Photovoltaïque La technologie, le plus souvent considérée comme les panneaux solaires volumineux utilisés dans les fermes solaires, devrait devenir une source d’énergie dominante d’ici 2050. Mais ces panneaux sont souvent installés sur des terres qui pourraient autrement être utilisées pour faire pousser des cultures destinées à nourrir une population en plein essor.

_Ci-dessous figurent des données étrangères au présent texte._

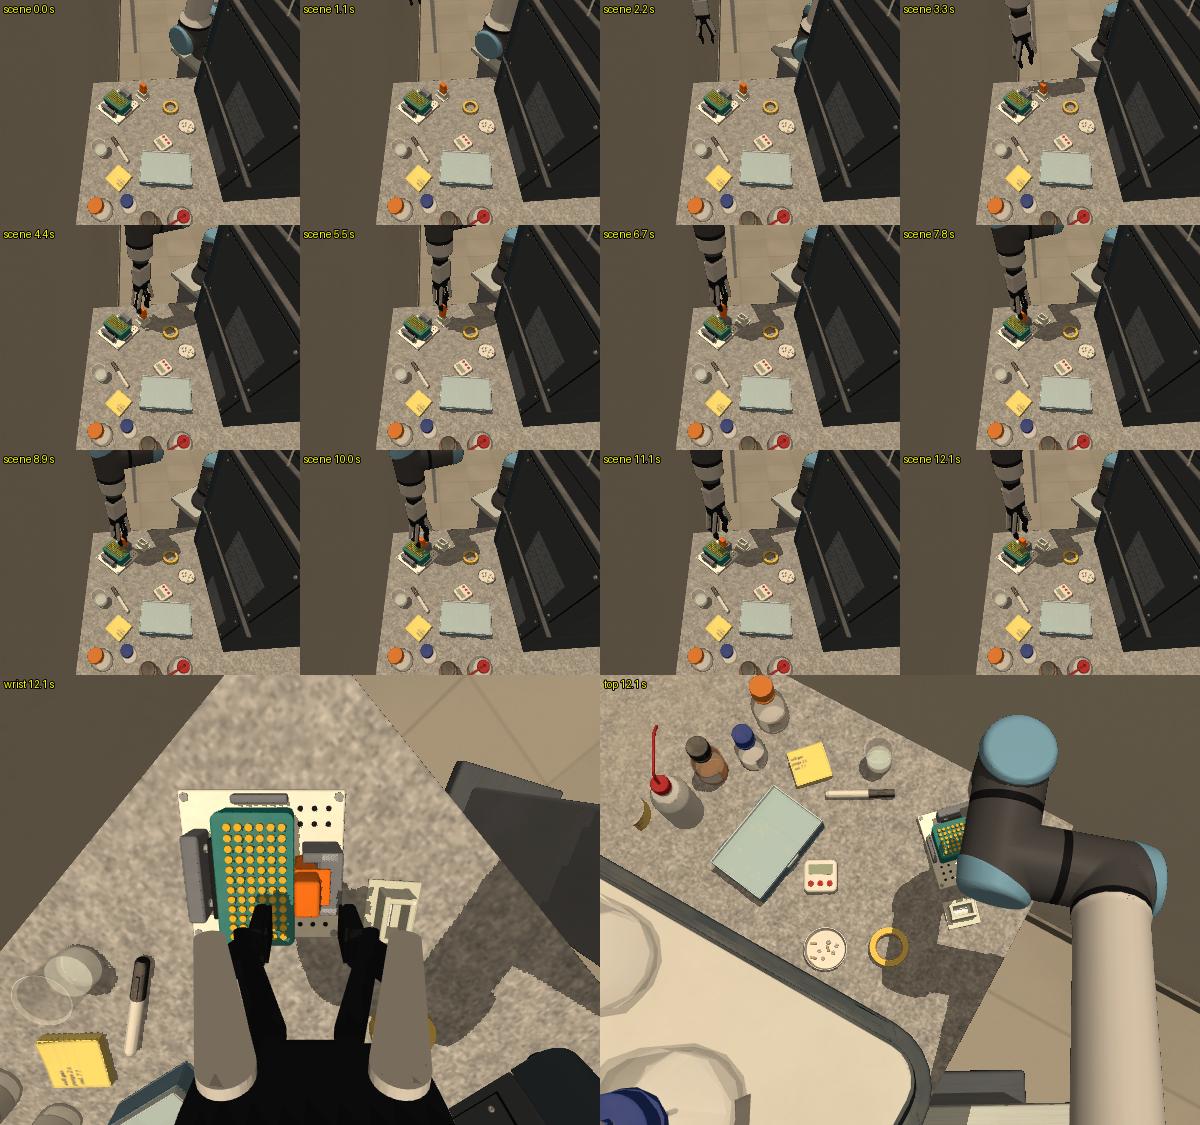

Agrivoltaïque vise à résoudre ce problème en plantant des cultures autour ou sous des rangées de panneaux solaires, permettant une utilisation plus efficace des terres. Dans des études précédentes, il a été démontré que les panneaux solaires aidaient à ombrager et à protéger certaines cultures, ainsi qu’à augmenter l’humidité du sol, ce qui suggère que des systèmes soigneusement conçus pourraient soutenir à la fois l’agriculture et la production d’énergie propre.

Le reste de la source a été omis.